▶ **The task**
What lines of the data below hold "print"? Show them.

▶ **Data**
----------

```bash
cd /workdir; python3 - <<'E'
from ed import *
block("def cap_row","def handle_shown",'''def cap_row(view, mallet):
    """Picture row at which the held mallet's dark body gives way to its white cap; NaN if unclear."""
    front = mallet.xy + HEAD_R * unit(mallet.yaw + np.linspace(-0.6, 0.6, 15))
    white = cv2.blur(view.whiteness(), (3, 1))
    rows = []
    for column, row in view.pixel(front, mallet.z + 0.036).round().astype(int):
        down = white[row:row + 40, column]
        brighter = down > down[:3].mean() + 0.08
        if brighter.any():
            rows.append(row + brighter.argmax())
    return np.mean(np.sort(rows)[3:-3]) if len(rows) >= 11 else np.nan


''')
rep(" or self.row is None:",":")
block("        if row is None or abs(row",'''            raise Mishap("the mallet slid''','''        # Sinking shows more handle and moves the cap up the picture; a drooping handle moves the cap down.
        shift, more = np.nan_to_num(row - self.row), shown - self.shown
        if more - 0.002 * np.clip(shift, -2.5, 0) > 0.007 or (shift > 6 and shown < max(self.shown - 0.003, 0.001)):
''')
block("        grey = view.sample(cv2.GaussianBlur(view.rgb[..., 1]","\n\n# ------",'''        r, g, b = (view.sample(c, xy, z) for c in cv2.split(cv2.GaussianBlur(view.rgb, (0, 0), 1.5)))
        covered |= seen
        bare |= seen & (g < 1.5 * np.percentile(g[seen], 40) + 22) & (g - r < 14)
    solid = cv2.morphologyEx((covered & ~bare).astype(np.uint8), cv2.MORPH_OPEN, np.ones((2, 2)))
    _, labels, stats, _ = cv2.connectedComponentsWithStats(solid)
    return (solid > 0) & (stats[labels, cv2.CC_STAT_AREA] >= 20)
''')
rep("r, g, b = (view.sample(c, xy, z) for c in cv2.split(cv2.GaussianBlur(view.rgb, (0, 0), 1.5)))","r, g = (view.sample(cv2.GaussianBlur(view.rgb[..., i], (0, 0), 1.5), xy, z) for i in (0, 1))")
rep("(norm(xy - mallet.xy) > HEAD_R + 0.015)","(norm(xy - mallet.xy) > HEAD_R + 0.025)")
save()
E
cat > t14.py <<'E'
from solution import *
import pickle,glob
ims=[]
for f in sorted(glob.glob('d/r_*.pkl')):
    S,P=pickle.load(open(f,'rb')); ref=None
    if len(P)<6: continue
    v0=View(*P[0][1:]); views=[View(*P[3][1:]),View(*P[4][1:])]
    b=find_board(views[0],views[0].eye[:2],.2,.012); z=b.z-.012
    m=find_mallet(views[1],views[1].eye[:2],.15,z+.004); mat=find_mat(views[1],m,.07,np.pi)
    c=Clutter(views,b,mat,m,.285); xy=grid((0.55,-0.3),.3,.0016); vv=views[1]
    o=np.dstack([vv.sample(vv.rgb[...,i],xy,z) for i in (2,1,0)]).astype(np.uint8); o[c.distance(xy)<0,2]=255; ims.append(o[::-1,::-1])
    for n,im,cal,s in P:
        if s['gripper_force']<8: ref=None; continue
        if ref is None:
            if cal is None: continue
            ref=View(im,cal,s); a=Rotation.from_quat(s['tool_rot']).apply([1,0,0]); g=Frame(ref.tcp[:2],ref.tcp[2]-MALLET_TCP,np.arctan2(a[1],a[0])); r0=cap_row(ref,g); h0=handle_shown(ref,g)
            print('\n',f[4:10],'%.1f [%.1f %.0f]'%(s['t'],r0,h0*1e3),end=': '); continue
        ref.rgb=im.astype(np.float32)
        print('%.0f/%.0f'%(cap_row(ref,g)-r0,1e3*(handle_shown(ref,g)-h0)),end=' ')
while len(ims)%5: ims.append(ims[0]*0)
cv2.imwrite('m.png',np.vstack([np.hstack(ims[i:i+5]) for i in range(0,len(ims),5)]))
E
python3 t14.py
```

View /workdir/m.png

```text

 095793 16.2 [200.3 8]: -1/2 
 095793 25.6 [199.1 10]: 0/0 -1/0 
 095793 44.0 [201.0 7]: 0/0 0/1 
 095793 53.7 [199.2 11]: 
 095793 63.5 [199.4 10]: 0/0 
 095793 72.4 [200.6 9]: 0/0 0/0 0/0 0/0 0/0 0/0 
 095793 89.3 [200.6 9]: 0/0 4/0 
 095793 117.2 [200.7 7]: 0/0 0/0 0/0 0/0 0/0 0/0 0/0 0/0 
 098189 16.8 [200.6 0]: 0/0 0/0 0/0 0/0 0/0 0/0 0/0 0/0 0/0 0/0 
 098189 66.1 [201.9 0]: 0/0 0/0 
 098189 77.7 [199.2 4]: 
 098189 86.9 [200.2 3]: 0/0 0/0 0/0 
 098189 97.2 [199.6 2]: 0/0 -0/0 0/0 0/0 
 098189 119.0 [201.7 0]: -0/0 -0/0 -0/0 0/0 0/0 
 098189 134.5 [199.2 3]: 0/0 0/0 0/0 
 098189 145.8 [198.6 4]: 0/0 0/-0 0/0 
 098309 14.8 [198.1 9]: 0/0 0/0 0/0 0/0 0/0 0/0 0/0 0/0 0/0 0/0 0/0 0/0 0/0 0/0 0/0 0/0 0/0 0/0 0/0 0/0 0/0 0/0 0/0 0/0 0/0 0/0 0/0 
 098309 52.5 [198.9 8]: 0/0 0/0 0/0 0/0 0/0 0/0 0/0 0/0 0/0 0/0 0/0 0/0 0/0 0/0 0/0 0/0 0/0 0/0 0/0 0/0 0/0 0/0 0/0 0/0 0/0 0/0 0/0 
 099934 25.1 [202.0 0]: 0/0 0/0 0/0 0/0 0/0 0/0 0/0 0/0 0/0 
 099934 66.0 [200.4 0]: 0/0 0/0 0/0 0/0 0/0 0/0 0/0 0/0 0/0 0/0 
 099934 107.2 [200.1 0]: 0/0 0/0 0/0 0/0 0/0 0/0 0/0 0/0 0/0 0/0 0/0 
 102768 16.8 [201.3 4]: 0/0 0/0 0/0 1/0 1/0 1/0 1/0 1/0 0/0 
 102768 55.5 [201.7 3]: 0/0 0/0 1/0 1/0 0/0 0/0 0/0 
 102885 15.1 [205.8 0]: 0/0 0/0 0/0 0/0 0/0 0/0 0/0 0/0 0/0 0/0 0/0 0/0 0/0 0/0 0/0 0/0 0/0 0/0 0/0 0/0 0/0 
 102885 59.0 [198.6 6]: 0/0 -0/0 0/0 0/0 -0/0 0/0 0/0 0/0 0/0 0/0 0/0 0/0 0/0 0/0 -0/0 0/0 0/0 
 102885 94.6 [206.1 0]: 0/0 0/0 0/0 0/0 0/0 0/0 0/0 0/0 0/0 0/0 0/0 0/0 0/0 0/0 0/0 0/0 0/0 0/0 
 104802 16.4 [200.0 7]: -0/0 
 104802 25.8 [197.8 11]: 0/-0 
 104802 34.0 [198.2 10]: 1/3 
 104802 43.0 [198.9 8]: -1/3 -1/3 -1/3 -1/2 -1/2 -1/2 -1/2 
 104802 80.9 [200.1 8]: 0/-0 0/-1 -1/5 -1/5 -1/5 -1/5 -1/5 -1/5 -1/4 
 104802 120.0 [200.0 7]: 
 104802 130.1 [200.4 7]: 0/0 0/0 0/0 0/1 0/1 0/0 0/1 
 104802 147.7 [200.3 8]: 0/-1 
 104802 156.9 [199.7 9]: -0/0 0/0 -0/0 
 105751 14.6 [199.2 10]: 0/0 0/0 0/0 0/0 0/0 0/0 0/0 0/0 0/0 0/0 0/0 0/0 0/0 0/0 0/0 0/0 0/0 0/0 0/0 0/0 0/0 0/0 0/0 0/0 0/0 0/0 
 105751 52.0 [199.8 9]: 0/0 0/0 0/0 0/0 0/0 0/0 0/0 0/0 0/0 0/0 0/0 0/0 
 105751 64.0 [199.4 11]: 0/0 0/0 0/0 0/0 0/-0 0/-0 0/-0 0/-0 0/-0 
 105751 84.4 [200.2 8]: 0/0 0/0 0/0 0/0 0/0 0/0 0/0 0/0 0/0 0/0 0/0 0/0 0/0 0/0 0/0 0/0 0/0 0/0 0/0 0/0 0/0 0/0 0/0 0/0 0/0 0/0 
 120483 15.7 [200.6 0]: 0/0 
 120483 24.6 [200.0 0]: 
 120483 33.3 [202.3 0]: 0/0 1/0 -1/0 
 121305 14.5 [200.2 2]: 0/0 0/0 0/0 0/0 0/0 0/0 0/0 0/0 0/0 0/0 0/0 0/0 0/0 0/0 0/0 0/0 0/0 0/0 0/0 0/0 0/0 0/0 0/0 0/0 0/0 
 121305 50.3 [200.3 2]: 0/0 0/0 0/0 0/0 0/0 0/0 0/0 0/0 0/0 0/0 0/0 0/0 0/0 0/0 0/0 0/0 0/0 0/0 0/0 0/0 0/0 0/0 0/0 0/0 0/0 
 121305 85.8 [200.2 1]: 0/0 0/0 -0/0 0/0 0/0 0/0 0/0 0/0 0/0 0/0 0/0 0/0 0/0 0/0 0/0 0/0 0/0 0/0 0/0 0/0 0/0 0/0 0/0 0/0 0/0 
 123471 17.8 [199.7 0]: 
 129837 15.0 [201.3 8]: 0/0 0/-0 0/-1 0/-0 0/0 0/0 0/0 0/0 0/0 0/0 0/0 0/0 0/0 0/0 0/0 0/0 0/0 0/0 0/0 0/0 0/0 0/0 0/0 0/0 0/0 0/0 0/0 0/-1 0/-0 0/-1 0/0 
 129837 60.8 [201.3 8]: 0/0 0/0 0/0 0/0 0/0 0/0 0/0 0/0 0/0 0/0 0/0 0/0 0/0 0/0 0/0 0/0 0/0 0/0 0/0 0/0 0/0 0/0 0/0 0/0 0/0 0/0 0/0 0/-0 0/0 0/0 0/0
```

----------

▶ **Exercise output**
            print('\n',f[4:10],'%.1f [%.1f %.0f]'%(s['t'],r0,h0*1e3),end=': '); continue
        print('%.0f/%.0f'%(cap_row(ref,g)-r0,1e3*(handle_shown(ref,g)-h0)),end=' ')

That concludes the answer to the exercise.